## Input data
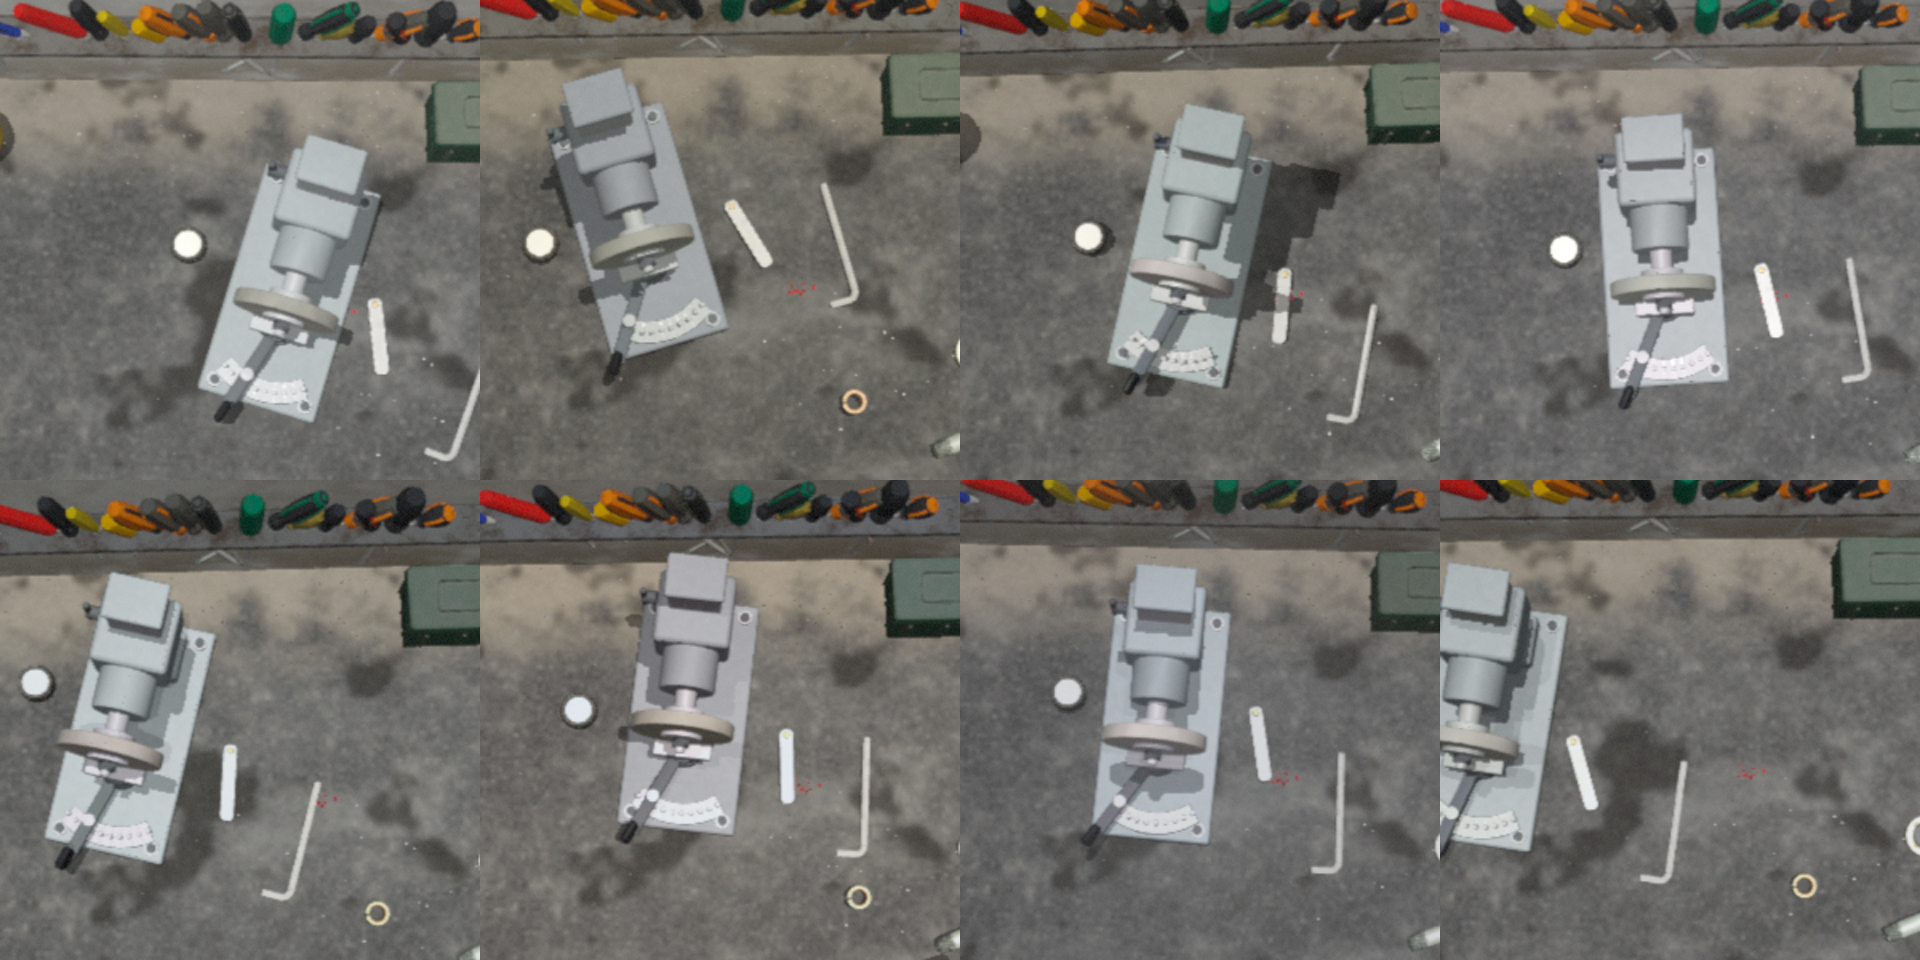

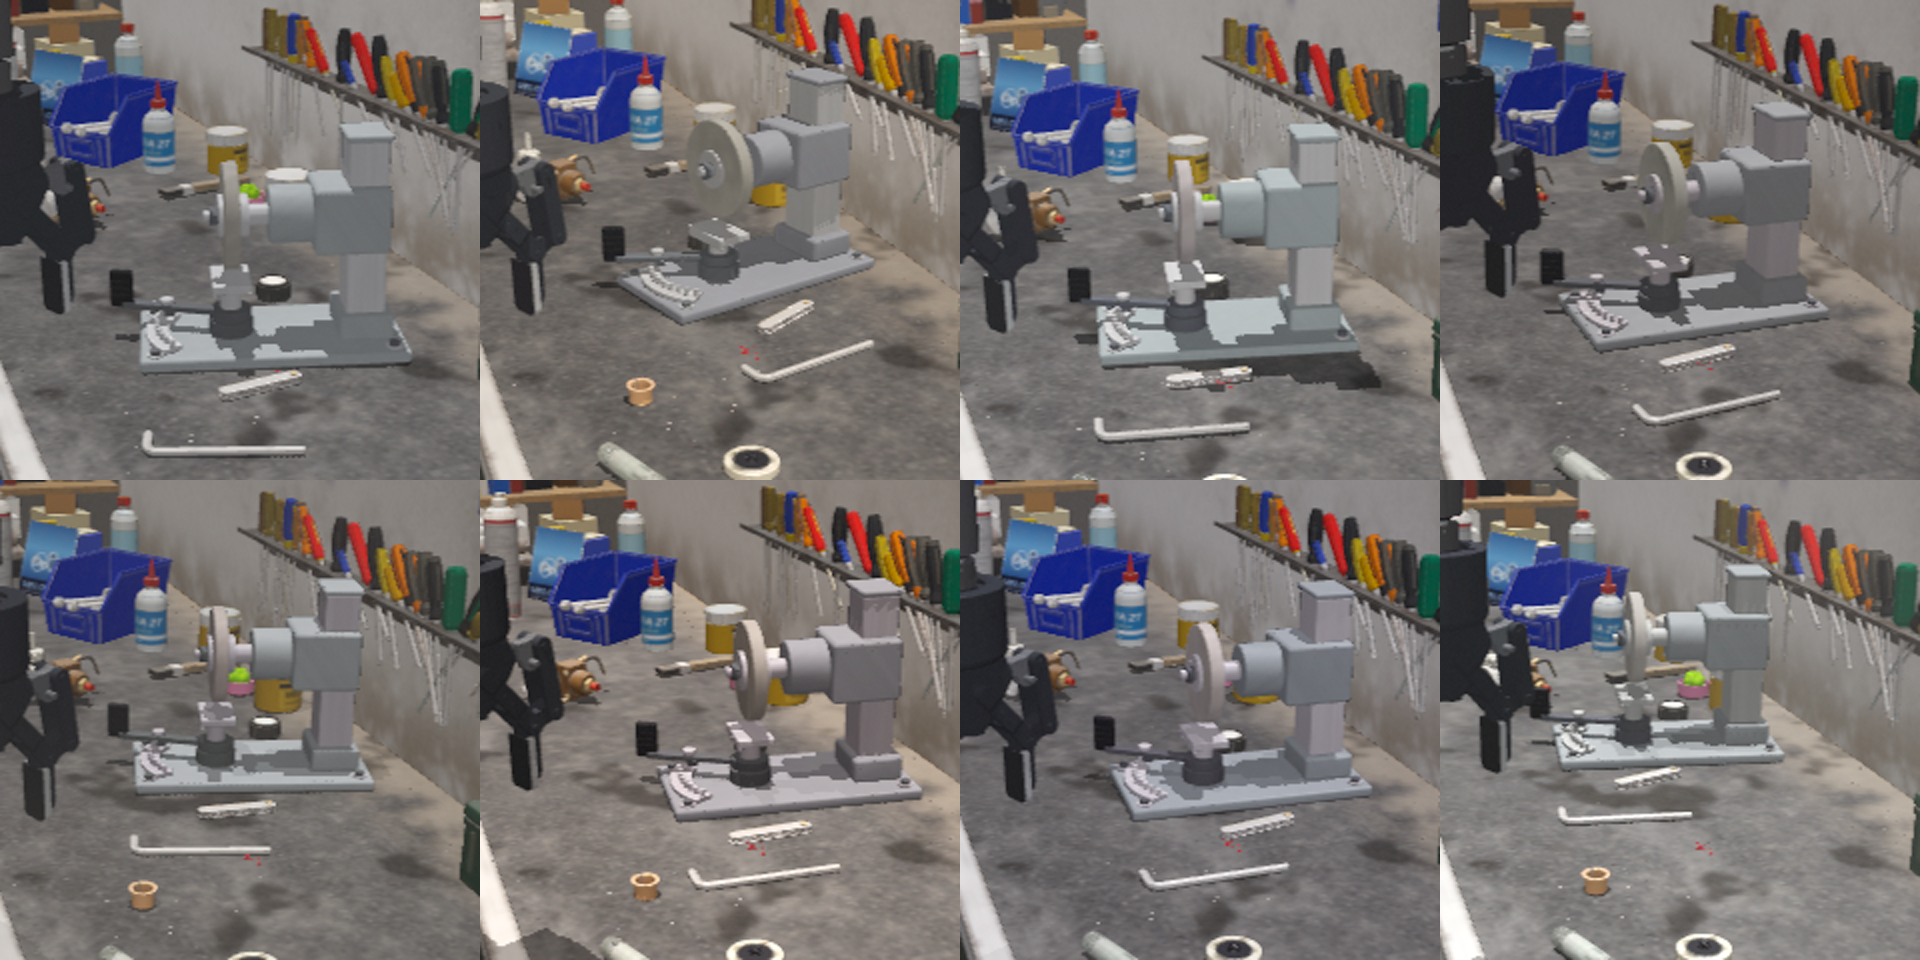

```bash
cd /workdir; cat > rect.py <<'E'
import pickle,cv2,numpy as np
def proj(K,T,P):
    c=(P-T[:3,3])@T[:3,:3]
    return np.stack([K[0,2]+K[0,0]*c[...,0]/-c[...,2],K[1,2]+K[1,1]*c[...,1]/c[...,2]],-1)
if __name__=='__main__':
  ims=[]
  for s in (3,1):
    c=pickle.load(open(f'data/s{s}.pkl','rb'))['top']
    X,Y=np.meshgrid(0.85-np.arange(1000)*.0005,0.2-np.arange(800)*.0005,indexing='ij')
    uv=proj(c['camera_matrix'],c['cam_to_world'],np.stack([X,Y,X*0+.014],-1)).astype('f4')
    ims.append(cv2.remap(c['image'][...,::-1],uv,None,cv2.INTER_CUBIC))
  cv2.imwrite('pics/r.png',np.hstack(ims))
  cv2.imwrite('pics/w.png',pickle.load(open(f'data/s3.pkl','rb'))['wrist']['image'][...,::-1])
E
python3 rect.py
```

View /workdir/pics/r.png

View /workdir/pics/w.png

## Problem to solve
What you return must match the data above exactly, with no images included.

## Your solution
```bash
cd /workdir; cat > rect.py <<'E'
import pickle,cv2,numpy as np
def proj(K,T,P):
    c=(P-T[:3,3])@T[:3,:3]
    return np.stack([K[0,2]+K[0,0]*c[...,0]/-c[...,2],K[1,2]+K[1,1]*c[...,1]/c[...,2]],-1)
if __name__=='__main__':
  ims=[]
  for s in (3,1):
    c=pickle.load(open(f'data/s{s}.pkl','rb'))['top']
    X,Y=np.meshgrid(0.85-np.arange(1000)*.0005,0.2-np.arange(800)*.0005,indexing='ij')
    uv=proj(c['camera_matrix'],c['cam_to_world'],np.stack([X,Y,X*0+.014],-1)).astype('f4')
    ims.append(cv2.remap(c['image'][...,::-1],uv,None,cv2.INTER_CUBIC))
  cv2.imwrite('pics/r.png',np.hstack(ims))
  cv2.imwrite('pics/w.png',pickle.load(open(f'data/s3.pkl','rb'))['wrist']['image'][...,::-1])
E
python3 rect.py
```

View /workdir/pics/r.png

View /workdir/pics/w.png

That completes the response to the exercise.